Bahari, 2018.
Dear you ....
Aku tidak tahu kapan kamu akan membaca surat ini. Malam atau pagi? Entahlah. Yang pasti, aku menulis ini malam hari, saat bulan lagi tinggi-tingginya dan sayangku lagi dalam-dalamnya kepadamu.
Sebelumnya aku minta maaf kalau aku terkesan lebay, diam-diam menulis surat, diam-diam mengirimnya, diam-diam berharap kamu meluangkan lima menit dari hidupmu untuk sekadar membuka dan membaca surat ini. Dan terakhir, aku juga minta maaf karena diam-diam mendambamu.
Iya, aku mendambamu. Tolong jangan tanya kenapa karena aku juga kebingungan, merelakan banyak waktu memikirkanmu. Sekadar menatap wajahmu atau ucapan salam selamat pagi darimu menjadi suplemen tersendiri buatku. Menurutku, itu adalah satu-satunya kepastian yang paling realistis untuk saat ini.
My dear ....
Malam saat aku menulis surat ini, bulan yang mengantung di angkasa sungguh indah, bulat, besar, dan terang. Kadang aku berpikir, adakah kamu dengar doa-doa yang kutitipkan pada malam dan bulan? Atau kamu justru sibuk mengasuh sayangmu pada nama lain? Ah, terlalu takut aku untuk bertanya, seperti aku juga terlalu takut untuk bilang cinta sambil menatap wajah atau matamu yang teduh. Maka, tertulislah surat ini lewat jemariku yang sedetak dengan harap dan doa yang keterlaluan konyolnya.
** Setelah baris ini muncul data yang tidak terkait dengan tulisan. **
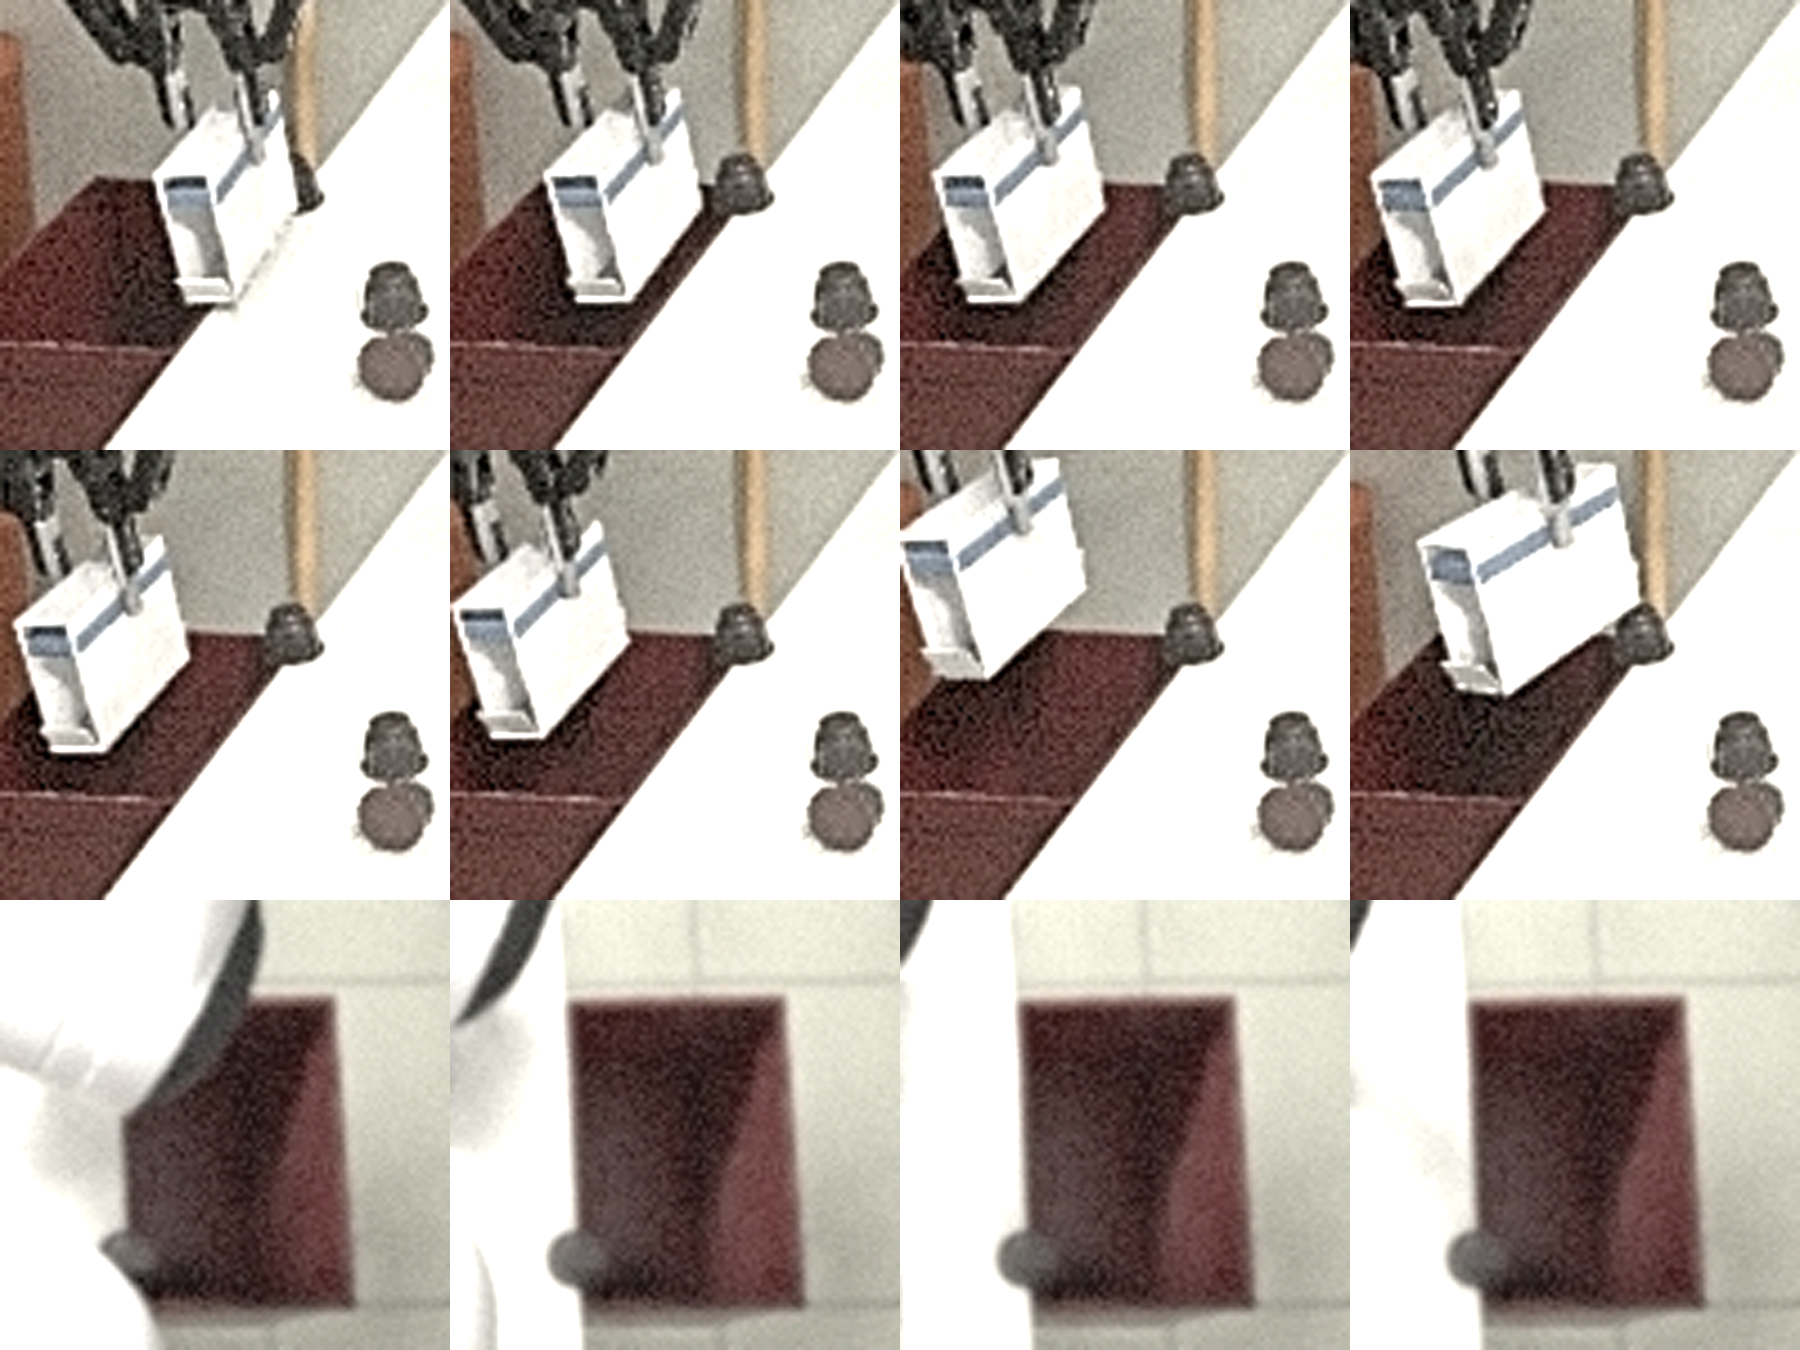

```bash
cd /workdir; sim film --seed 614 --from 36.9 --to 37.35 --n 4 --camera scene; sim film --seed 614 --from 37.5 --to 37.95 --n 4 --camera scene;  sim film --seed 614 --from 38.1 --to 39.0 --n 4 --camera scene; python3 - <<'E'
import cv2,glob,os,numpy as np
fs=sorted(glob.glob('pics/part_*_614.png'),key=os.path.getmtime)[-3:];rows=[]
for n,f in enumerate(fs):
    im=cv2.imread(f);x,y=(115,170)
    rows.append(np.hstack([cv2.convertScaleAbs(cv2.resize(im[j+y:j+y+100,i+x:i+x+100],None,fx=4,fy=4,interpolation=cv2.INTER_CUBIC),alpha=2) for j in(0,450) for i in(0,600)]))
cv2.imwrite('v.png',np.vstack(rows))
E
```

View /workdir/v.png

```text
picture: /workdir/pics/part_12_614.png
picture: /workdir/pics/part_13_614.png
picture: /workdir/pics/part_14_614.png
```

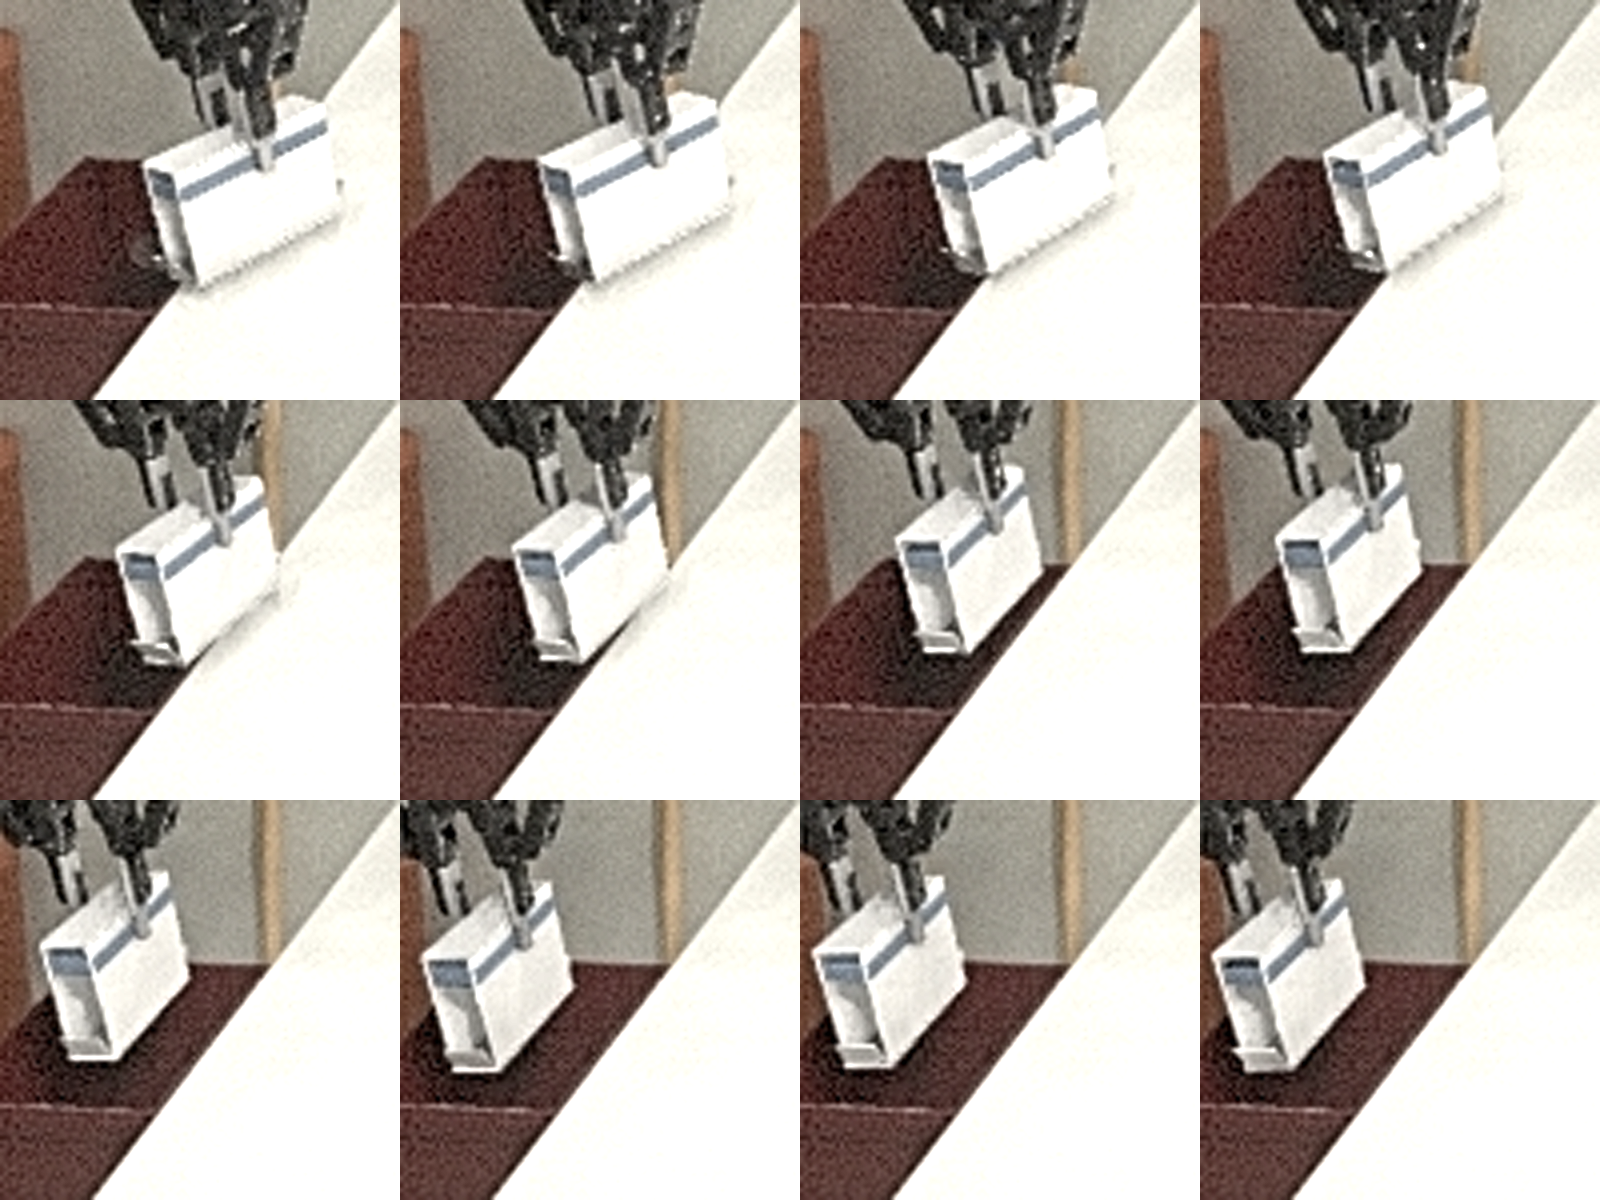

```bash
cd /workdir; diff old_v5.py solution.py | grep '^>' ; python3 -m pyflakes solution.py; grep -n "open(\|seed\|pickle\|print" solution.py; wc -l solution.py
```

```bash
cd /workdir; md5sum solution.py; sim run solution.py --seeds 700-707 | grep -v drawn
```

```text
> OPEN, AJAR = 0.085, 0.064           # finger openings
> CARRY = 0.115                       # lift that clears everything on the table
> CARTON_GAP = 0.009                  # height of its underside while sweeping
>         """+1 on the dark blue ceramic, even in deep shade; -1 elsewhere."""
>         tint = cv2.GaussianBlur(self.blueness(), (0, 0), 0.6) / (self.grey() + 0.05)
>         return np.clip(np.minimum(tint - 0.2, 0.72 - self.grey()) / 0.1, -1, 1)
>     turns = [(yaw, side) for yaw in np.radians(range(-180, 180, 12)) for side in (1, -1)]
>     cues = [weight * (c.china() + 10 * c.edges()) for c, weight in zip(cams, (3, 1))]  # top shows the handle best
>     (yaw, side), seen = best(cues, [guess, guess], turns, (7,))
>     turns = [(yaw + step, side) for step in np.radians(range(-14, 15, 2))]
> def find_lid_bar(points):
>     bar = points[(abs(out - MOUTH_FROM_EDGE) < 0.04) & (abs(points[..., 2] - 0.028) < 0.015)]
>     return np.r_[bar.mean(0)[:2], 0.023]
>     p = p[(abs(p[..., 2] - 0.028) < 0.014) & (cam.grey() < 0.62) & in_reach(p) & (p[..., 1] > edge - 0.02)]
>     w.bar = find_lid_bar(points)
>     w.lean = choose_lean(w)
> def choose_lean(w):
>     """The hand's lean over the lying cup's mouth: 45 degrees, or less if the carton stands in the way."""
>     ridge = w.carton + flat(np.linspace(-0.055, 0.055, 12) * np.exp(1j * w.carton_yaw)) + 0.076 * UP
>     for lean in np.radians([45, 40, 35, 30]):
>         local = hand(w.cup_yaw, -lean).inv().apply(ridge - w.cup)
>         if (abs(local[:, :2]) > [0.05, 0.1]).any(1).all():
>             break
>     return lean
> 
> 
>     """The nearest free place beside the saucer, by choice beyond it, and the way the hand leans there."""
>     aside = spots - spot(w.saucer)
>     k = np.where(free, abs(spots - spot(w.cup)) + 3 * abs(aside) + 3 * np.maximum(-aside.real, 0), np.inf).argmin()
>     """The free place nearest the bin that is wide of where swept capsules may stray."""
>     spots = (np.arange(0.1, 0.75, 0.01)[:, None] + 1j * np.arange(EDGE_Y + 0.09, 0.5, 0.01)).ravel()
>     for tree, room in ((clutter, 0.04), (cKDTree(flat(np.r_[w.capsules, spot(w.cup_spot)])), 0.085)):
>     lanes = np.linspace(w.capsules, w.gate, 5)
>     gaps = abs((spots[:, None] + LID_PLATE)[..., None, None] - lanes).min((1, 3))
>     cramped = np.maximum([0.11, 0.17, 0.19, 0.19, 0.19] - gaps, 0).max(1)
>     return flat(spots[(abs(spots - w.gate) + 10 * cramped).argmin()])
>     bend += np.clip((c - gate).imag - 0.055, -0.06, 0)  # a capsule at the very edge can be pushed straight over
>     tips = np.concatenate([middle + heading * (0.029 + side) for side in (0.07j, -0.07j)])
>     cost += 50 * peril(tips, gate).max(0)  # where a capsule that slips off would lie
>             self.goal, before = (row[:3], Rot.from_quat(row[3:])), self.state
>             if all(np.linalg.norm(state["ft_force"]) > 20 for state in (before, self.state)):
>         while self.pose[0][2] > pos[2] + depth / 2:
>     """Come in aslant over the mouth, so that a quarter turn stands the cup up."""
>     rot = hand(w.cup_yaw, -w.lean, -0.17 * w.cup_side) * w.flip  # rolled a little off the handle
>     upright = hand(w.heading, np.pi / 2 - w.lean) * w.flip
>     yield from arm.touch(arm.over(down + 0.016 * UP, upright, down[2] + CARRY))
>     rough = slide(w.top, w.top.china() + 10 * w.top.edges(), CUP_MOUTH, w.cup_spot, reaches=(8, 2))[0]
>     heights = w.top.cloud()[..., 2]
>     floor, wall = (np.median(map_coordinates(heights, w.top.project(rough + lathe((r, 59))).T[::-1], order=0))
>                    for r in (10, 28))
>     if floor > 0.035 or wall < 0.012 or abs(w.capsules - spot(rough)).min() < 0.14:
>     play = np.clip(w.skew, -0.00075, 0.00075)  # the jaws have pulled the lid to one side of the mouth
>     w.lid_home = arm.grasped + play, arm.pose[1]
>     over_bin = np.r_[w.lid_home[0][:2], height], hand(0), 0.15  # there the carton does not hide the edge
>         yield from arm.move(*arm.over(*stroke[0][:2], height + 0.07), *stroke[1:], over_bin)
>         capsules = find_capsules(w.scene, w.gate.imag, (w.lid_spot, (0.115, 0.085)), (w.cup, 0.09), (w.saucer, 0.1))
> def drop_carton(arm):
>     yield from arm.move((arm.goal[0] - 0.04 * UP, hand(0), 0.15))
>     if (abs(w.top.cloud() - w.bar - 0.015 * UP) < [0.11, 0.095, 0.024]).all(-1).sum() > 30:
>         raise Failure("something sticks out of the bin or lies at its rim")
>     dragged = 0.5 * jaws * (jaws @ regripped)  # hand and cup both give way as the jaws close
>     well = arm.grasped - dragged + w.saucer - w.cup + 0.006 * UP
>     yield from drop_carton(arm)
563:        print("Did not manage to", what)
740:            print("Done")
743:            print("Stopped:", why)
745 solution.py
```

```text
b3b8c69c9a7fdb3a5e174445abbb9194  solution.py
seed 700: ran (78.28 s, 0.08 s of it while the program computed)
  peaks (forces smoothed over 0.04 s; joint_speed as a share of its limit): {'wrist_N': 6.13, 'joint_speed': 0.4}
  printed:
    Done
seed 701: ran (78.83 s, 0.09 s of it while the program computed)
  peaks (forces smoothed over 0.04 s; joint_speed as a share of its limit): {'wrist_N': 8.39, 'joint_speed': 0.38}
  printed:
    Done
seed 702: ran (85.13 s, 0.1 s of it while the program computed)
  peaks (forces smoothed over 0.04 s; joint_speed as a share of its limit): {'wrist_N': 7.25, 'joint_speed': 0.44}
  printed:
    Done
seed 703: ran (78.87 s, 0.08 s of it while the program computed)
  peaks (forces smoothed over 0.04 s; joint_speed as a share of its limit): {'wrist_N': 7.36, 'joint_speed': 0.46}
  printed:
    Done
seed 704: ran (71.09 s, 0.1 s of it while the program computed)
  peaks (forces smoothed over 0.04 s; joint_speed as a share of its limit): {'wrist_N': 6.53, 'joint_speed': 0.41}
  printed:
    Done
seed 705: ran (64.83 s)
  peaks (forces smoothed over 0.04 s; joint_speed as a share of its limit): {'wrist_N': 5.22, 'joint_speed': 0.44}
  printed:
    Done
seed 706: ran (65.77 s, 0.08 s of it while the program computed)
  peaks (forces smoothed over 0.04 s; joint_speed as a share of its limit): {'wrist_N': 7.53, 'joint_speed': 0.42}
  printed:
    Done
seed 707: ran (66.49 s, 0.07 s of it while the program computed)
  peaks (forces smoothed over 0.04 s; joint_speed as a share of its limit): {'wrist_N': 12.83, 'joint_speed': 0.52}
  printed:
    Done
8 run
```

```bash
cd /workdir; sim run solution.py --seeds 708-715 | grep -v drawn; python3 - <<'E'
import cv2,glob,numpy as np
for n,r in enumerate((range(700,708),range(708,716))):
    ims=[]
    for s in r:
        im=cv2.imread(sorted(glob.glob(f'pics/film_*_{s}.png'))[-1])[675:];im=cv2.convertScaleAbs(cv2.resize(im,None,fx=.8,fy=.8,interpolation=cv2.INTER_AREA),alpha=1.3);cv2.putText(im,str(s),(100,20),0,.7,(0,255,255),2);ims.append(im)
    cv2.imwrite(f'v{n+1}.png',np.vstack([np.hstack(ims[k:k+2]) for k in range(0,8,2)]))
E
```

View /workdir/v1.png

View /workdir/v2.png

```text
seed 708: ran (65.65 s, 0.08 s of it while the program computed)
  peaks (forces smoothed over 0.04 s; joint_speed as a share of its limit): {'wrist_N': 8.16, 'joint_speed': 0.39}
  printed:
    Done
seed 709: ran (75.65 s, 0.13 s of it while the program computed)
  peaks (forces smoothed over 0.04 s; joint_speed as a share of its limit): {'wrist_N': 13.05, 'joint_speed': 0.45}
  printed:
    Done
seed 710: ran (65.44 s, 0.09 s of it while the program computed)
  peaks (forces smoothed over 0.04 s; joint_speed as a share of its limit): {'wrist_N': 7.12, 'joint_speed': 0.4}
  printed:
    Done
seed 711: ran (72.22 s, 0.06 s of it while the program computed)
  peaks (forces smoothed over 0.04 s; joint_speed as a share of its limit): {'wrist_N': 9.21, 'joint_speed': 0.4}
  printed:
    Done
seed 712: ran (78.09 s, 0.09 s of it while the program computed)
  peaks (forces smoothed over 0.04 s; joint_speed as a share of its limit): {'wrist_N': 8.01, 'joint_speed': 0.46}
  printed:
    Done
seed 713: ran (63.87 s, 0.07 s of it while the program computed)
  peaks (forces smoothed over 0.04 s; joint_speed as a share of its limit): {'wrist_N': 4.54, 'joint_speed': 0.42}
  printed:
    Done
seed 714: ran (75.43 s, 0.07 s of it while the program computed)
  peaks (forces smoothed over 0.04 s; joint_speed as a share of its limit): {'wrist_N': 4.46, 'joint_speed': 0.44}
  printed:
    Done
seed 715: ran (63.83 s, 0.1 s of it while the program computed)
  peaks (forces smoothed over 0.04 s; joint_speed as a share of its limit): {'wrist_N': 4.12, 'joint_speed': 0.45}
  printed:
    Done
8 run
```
Aku tak akan meminta kamu membalas atau bahkan aku pesimis kamu akan membaca surat ini. Meski sejujurnya, aku berkhayal bahwa kamu mau berbaik hati membaca, kemudian menyimpan surat ini di kotak khusus. Hatimu. Lalu, memberinya parfum. Cintamu. Dan kamu akan menjamah saat kamu rindu. Oke, aku berlebihan. Seperti kata lagu, cinta membuat anak kecil menjadi dewasa dan membuat orang dewasa kekanak-kanakkan. Lebih tepatnya, kulucuti semua malu dan harga diriku demi menulis dan mengirim surat ini.